Jean-Luc Mélenchon prône une solution diplomatique dans le cadre de l’Organisation pour la Sécurité et la Coopération en Europe (OSCE), car « notre plus grande force c’est la politique, la capacité des ukrainiens à résister et la capacité du peuple russe à s’opposer à la guerre » (Jeudi 10 mars sur RMC).

« Notre force », c’est surtout la volonté de résistance des ukrainiens ; les russes sont sous le contrôle étroit du pouvoir et ceux qui manifestent le font à leurs risques et périls.

Mais pas question pour autant d’aider les ukrainiens : « Au lieu d’envoyer du matériel de guerre, vous ne croyez pas que le plus urgent est le cessez-le-feu et les négociations ? » (La Réunion, samedi 26 fevrier). Mélenchon s’oppose aussi aux sanctions économiques contre la Russie : « l’embargo sur le gaz russe, ce serait une aberration ». « Les seuls qui seraient frappés par ça, c’est nous » (marche pour le climat, le 12 mars).

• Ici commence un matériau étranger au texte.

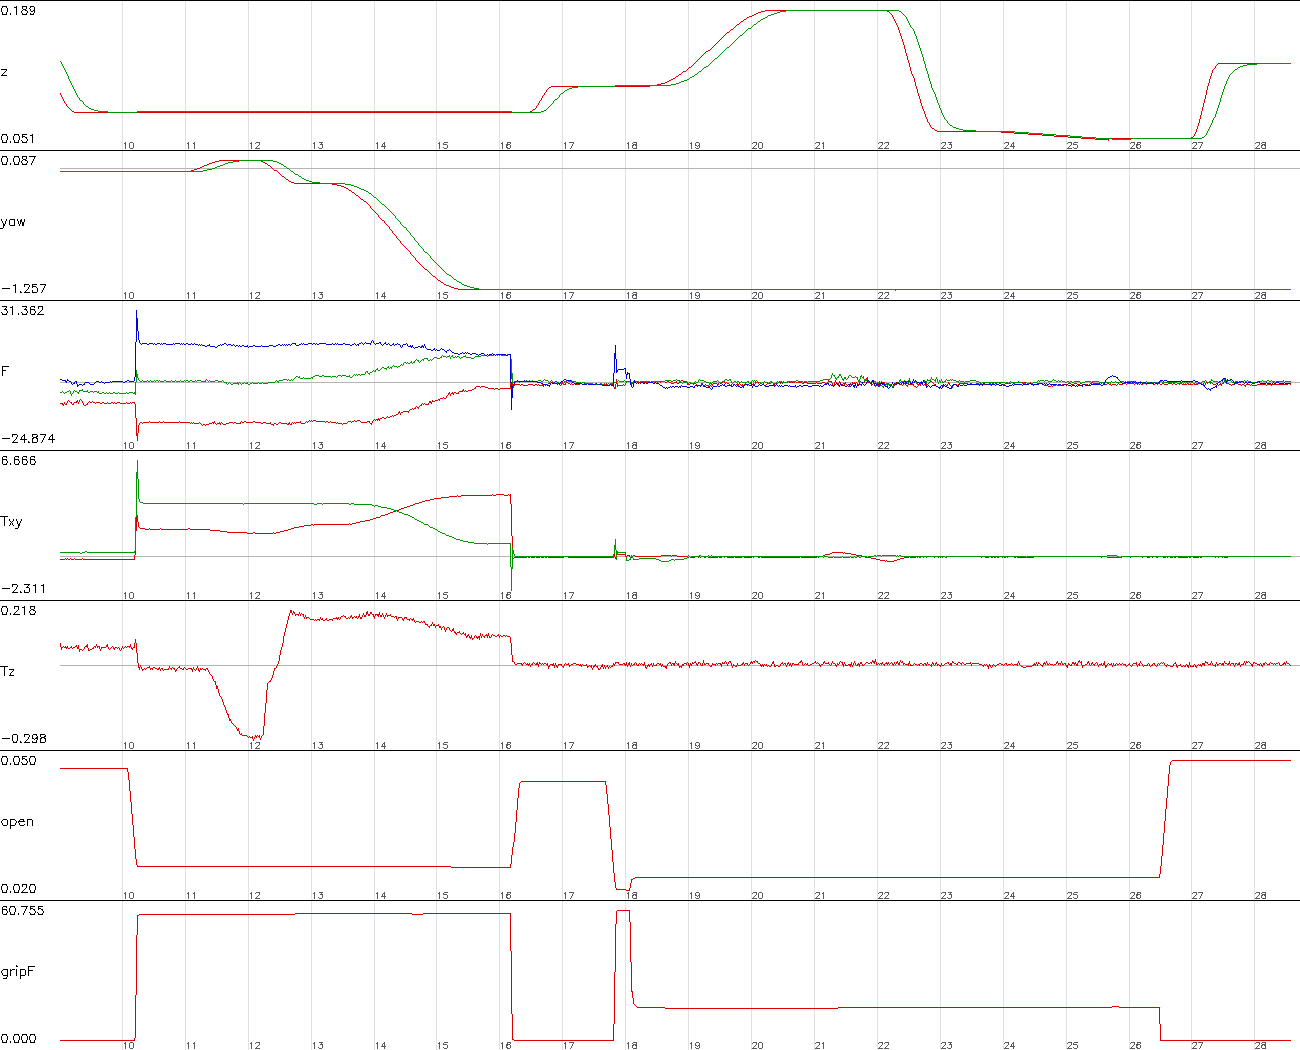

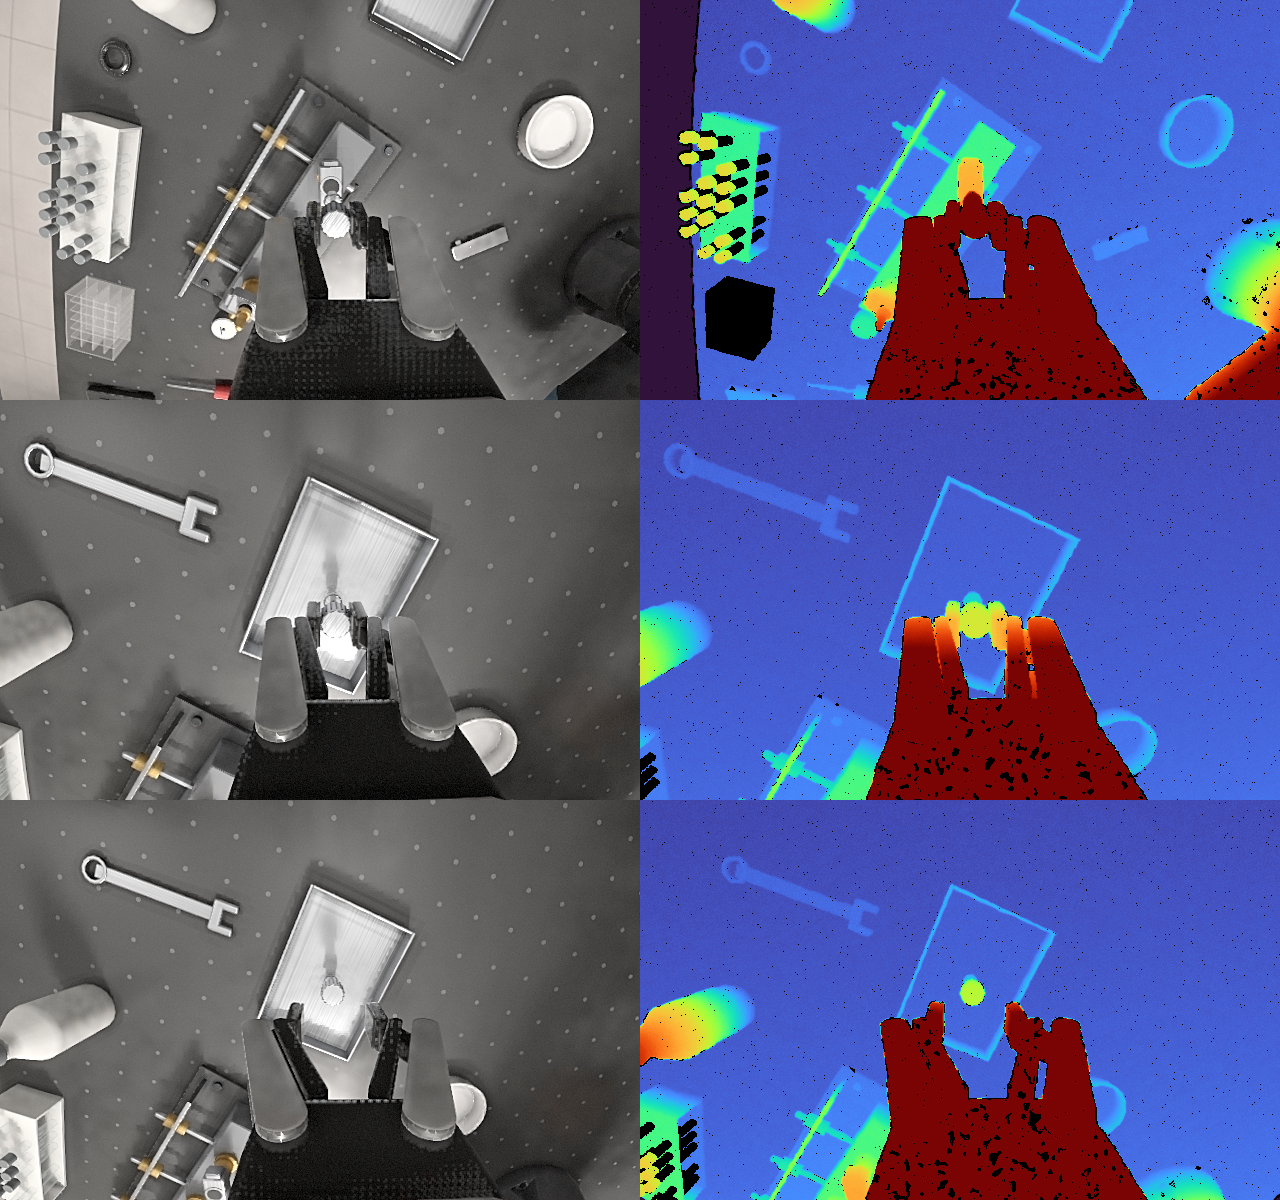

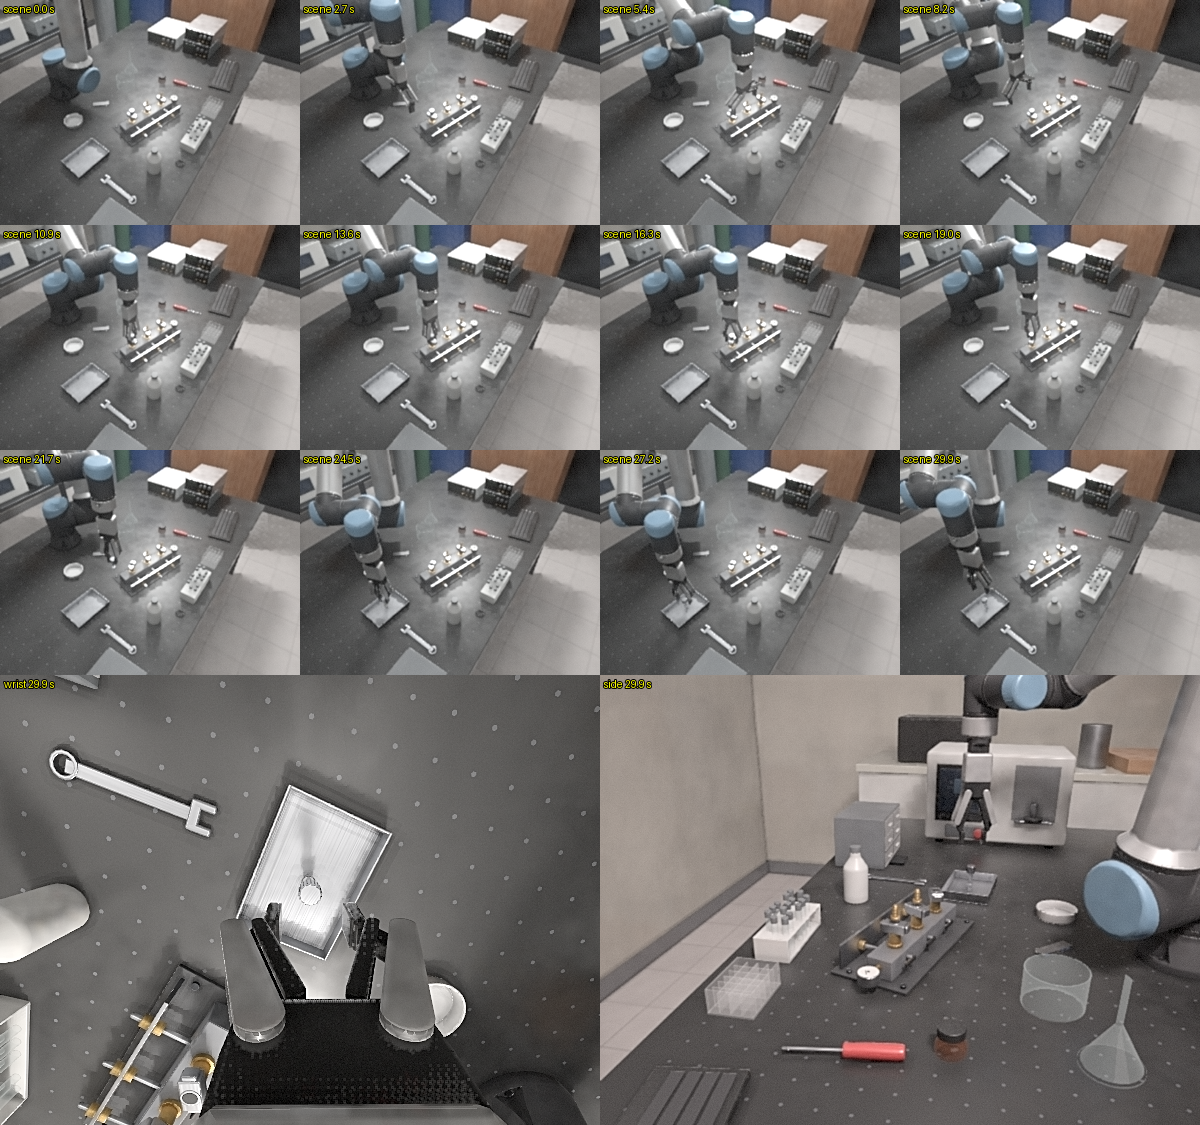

En clair, Mélenchon propose d’organiser une grande négociation internationale … après avoir laissé Poutine gagner la guerre.

A aucun moment depuis le 24 février, il n’a eu un mot de soutien ou de sympathie pour le président ukrainien Volodymyr Zelensky (attend-il sa liquidation par Poutine pour se manifester ?)

Concernant la sécurité de la France, Mélenchon a livré sa pensée le 26 février à la Réunion :

Il prône un « non-alignement » sur les Américains et les Russes et une sortie de l’Otan : « nous n’avons rien à faire dans un équipage pareil », car « l’Otan abandonne les gens en cours de route »… C’est la raison pour laquelle la Suède et la Finlande se préparent à y adhérer.

Mélenchon préfère s’adresser directement aux Russes pour leur demander « le retrait de tous les matériels offensifs en état de frapper la France, s’ils les installaient sur les territoires conquis ». Poutine doit être ému par autant de candeur.

Le maître du Kremlin traverse aujourd’hui des moments difficiles : son armée piétine devant Kiev. Espérons que son service de presse lui traduit régulièrement les discours du leader des insoumis, pour mettre un peu de gaité dans sa vie.